The Fed could set the interest rates on the household accounts as its main policy tool. ibid [bold added]
But then a fumble economically, politically and ethically. Economically because SOME savings are legitimate for liquidity and contingency needs. Politically because forcing individuals, especially poor ones, to consume or invest (especially with the hated banks) shall be perceived as very unfair. Ethically because accounts at the cb, being inherently risk-free, should return AT MOST 0% to avoid welfare proportional to welfare balance. Plus, given that SOME savings are legitimate for liquidity and contingency needs, as mentioned above, neither should negative rates be imposed on individual accounts. That leaves just one ethical option for individual accounts: 0% up to a maximum balance of, say, $250,000, the current insured deposit limit.
One potential downside is there might be a bank panic if customers quickly shift funds to central-bank accounts, in which case the Fed could have to step in. ibid
Which is why privileges for the banks should be PROGRESSIVELY eliminated so that when ALL privileges for the banks, credit unions, etc. have been eliminated the only individual citizen depositors remaining in the banks, credit unions, etc. shall be, like gamblers at Las Vegas, 100% voluntary.

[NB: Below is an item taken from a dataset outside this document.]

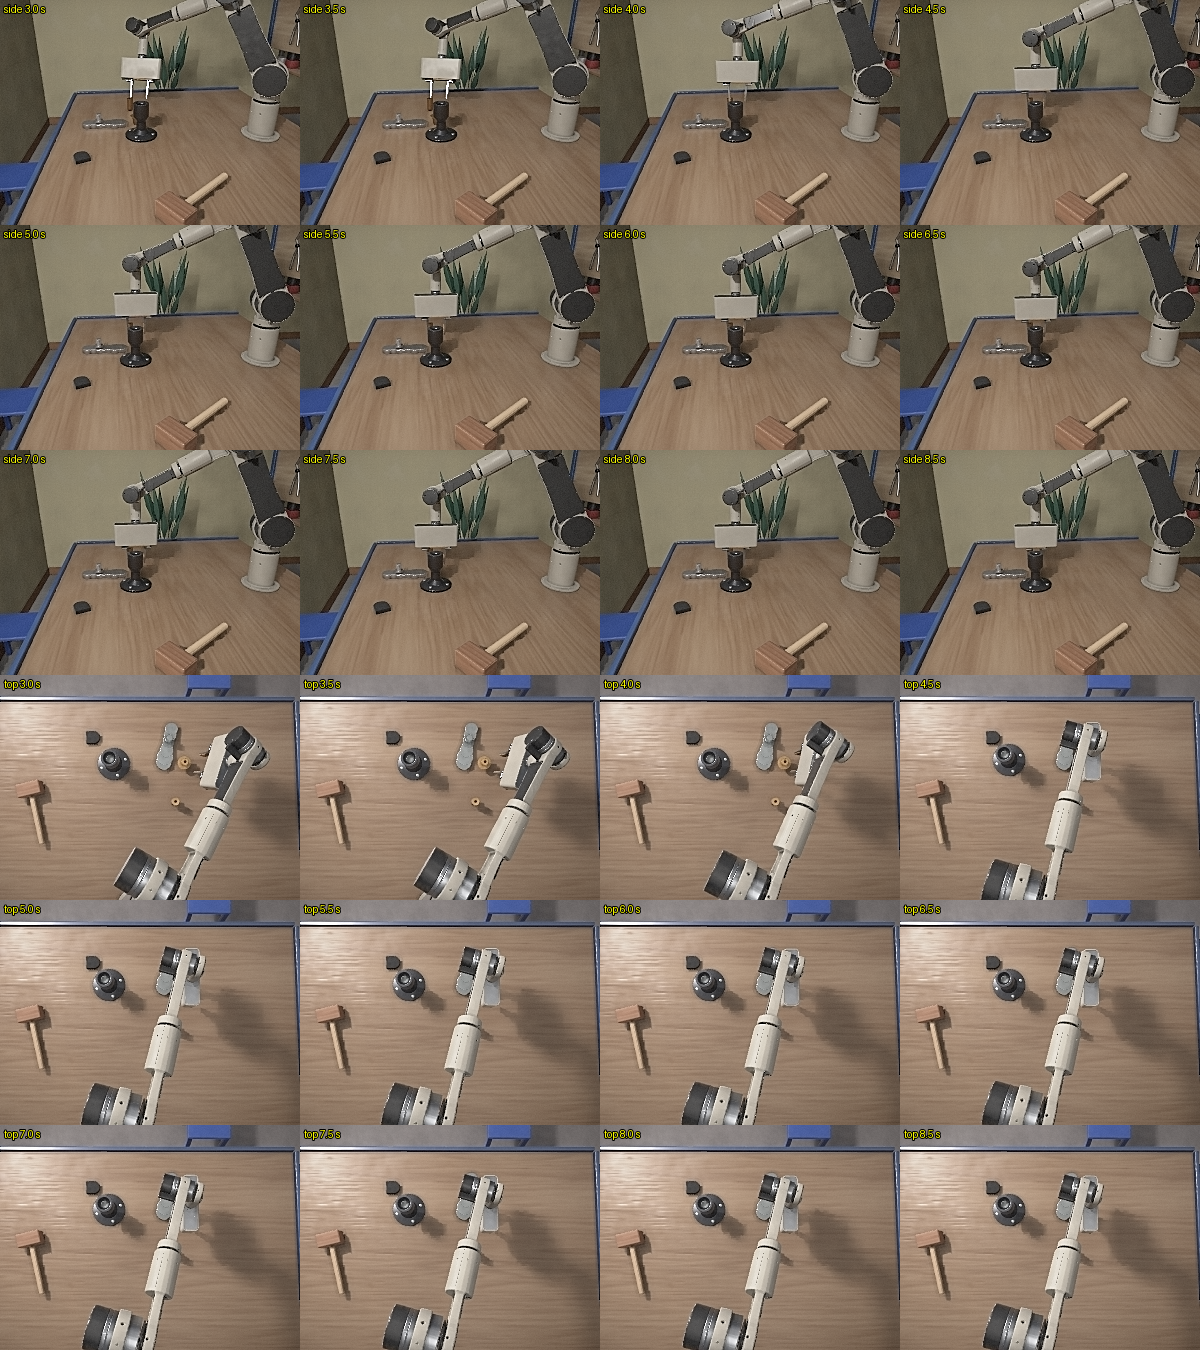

But allowing individual citizen accounts at the central bank is inadequate if we desire, as we should, an additional risk-free, always liquid payment system consisting of individual citizen AND business, State and local government, etc. accounts at the central bank.
to avoid welfare proportional to welfare balance. should instead be to avoid welfare proportional to account balance. [bold added]
The article on Fed checking accounts says “The Fed could set the interest rates on the household accounts as its main policy tool.” There’s a slight problem there: that idea clashes with the permanent zero interest rate idea favored by some MMTers (me included).
I.e. if the rate of interest on those checking accounts was zero, or even on the low side, people would empty their Fed accounts and put the money into commercial bank checking accounts (where, after all, the taxpayer guarantees total safety).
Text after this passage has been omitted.